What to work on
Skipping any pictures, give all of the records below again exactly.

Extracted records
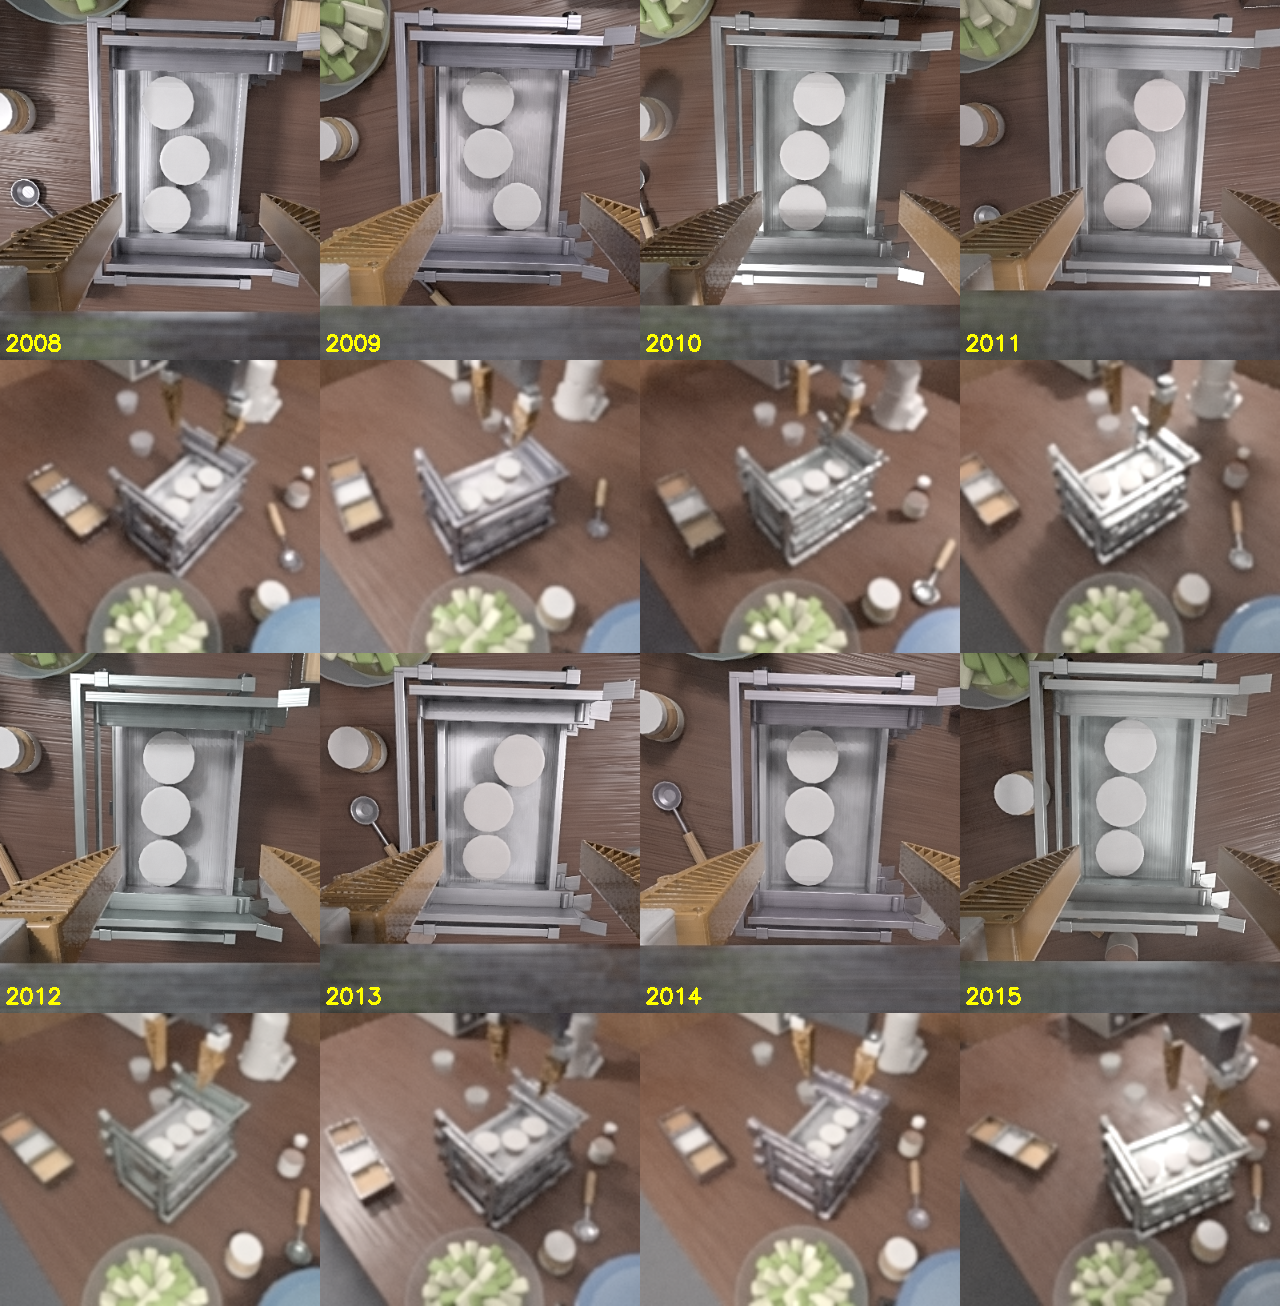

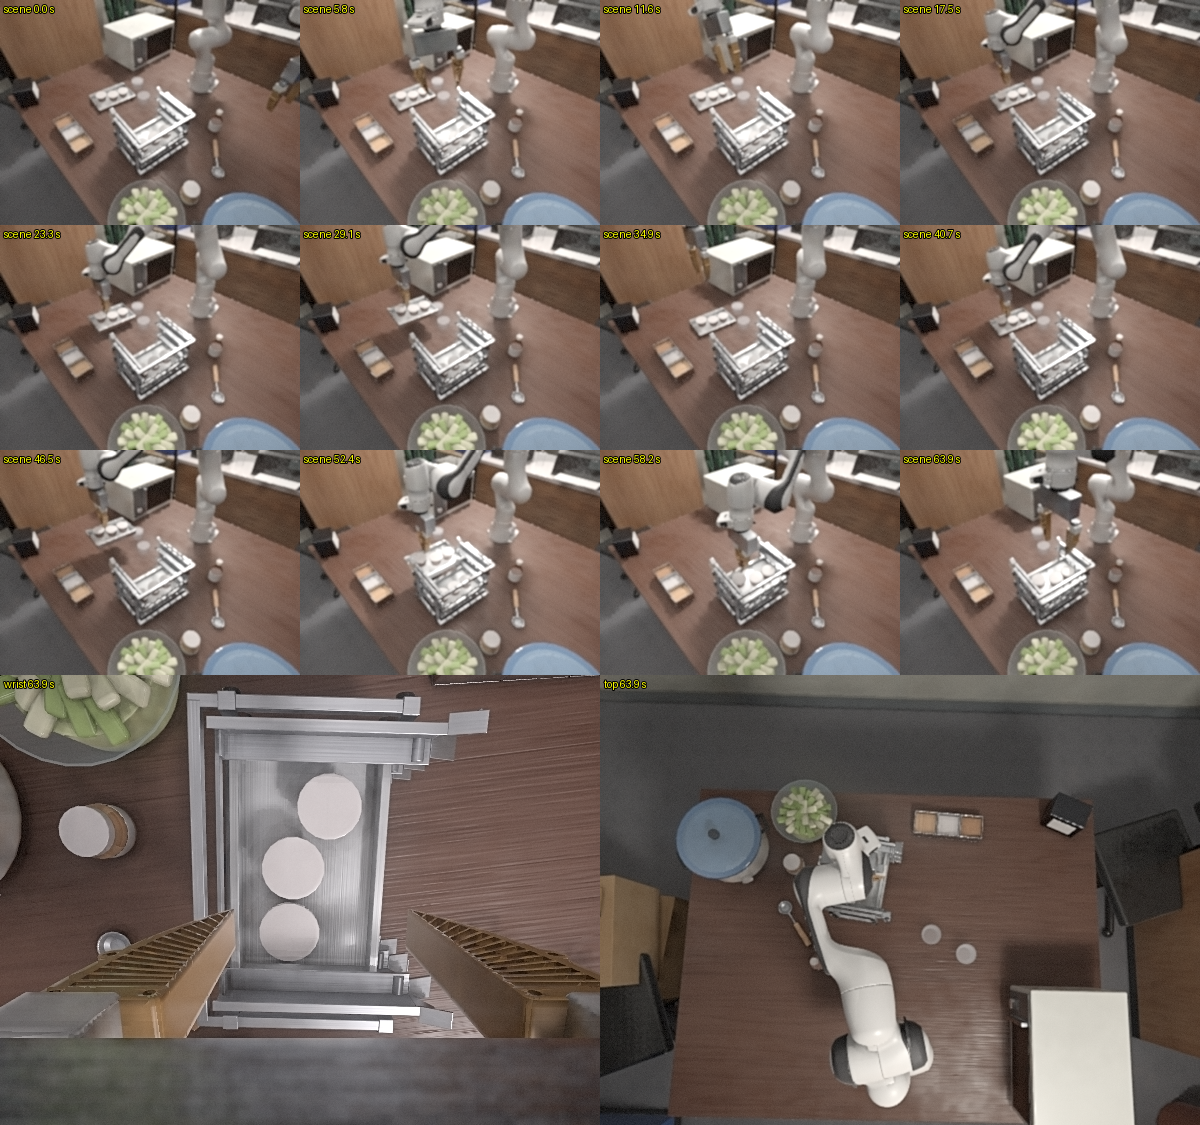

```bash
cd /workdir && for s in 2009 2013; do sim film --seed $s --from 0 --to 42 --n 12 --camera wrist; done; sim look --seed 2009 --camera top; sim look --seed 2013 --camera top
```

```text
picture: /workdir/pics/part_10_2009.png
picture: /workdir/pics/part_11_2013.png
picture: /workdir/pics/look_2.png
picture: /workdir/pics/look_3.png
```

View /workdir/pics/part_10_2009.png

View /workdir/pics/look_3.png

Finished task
```bash
cd /workdir && for s in 2009 2013; do sim film --seed $s --from 0 --to 42 --n 12 --camera wrist; done; sim look --seed 2009 --camera top; sim look --seed 2013 --camera top
```

```text
picture: /workdir/pics/part_10_2009.png
picture: /workdir/pics/part_11_2013.png
picture: /workdir/pics/look_2.png
picture: /workdir/pics/look_3.png
```

View /workdir/pics/part_10_2009.png

View /workdir/pics/look_3.png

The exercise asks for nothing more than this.